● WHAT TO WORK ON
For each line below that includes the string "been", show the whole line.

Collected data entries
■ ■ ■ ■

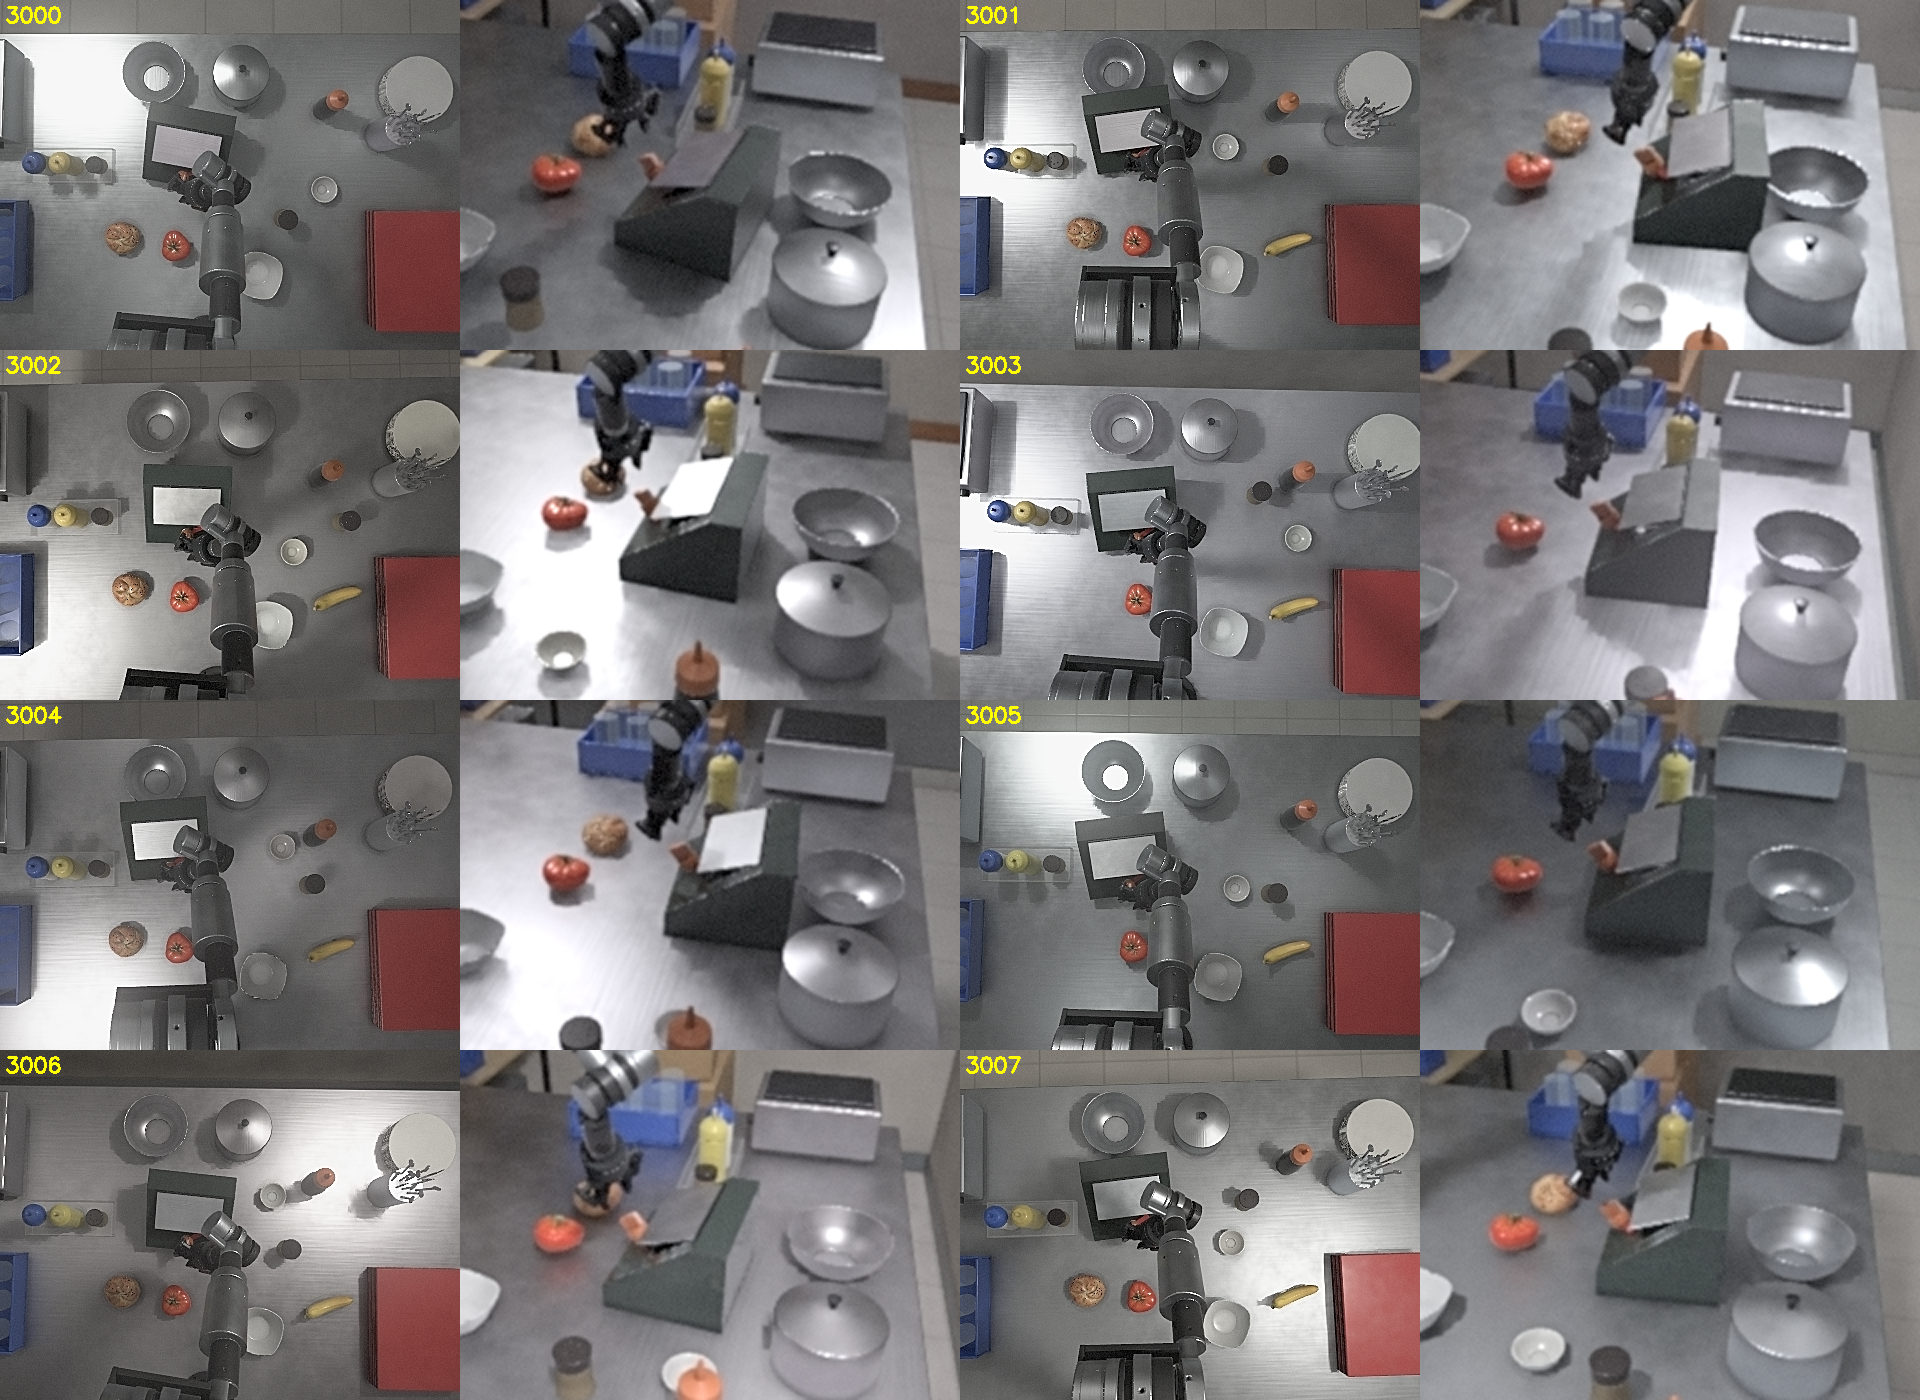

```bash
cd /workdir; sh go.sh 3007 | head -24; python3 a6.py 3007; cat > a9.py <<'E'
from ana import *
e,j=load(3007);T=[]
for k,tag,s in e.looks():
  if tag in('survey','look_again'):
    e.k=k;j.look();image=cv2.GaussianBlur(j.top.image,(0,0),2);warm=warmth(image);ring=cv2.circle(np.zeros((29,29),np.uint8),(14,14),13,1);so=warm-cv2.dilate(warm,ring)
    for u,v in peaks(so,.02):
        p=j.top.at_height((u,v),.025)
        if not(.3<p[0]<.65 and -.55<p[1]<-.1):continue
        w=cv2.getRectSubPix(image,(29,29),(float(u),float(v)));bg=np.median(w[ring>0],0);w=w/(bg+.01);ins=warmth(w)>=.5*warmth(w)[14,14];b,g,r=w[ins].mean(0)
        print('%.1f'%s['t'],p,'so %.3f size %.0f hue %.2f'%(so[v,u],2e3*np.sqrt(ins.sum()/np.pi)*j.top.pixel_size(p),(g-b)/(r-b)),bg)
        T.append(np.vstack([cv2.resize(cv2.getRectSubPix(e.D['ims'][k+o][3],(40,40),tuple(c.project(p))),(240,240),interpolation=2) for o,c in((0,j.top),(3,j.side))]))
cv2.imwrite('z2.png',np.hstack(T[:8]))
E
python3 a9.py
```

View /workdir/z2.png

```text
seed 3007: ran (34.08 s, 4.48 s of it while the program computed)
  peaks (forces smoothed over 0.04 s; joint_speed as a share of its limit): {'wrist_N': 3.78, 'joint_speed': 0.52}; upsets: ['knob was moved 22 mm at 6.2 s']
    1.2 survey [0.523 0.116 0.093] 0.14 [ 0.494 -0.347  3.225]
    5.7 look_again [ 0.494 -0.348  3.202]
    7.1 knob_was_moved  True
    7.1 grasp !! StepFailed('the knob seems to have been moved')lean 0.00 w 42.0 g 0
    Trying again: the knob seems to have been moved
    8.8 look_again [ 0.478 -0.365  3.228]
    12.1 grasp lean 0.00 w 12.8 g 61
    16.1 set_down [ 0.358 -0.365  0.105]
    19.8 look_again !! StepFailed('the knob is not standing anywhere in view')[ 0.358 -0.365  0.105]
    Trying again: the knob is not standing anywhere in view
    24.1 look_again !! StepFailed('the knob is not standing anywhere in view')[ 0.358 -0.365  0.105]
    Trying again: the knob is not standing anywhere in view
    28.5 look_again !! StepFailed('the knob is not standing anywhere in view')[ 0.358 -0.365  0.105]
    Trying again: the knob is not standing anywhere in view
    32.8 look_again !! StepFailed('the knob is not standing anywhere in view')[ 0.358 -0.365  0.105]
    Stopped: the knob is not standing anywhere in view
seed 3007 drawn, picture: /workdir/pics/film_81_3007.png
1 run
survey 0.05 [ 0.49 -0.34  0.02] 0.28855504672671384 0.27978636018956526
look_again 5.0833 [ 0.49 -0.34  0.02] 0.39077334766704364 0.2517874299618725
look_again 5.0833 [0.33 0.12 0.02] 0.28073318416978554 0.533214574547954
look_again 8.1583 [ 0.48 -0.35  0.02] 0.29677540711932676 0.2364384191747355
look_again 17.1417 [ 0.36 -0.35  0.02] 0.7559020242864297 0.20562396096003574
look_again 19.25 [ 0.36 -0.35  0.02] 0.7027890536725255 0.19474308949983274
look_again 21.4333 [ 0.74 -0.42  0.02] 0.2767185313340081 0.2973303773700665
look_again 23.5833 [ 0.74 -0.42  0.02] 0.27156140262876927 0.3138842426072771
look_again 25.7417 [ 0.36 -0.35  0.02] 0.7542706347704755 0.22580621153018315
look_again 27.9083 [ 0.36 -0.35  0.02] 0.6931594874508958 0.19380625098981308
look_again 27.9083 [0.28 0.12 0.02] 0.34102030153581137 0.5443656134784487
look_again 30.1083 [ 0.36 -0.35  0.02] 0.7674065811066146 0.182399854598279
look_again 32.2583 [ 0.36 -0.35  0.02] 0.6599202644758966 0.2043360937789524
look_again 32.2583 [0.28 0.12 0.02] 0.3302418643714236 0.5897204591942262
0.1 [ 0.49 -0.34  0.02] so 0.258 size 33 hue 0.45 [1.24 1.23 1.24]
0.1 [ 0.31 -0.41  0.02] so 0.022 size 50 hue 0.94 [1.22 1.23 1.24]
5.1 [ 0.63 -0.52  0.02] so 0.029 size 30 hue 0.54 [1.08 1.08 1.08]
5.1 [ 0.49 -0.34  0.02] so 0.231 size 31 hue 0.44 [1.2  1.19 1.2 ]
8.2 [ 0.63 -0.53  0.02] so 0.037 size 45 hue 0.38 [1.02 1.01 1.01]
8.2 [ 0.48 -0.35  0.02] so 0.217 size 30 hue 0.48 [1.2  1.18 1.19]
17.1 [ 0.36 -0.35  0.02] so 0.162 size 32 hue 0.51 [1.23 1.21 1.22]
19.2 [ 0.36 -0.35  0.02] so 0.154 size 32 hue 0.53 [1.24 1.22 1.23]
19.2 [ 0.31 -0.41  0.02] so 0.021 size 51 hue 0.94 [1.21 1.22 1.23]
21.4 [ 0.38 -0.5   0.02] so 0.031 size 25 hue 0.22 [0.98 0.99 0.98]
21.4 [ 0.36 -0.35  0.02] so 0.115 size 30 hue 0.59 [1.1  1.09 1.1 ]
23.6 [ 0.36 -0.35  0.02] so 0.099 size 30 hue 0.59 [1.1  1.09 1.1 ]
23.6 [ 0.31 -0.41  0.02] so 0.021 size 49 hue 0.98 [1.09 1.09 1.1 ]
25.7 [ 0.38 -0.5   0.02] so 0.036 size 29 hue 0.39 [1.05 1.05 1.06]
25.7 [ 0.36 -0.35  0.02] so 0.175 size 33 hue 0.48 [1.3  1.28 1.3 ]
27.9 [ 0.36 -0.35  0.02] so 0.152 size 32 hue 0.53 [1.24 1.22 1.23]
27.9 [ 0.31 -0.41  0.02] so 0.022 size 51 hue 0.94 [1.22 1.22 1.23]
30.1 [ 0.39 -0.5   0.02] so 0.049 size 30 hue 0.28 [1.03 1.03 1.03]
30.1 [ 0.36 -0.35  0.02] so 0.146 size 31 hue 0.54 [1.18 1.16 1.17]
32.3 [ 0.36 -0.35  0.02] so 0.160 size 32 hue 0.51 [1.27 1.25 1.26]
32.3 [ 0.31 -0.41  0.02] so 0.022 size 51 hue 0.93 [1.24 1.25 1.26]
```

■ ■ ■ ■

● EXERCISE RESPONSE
    7.1 grasp !! StepFailed('the knob seems to have been moved')lean 0.00 w 42.0 g 0
    Trying again: the knob seems to have been moved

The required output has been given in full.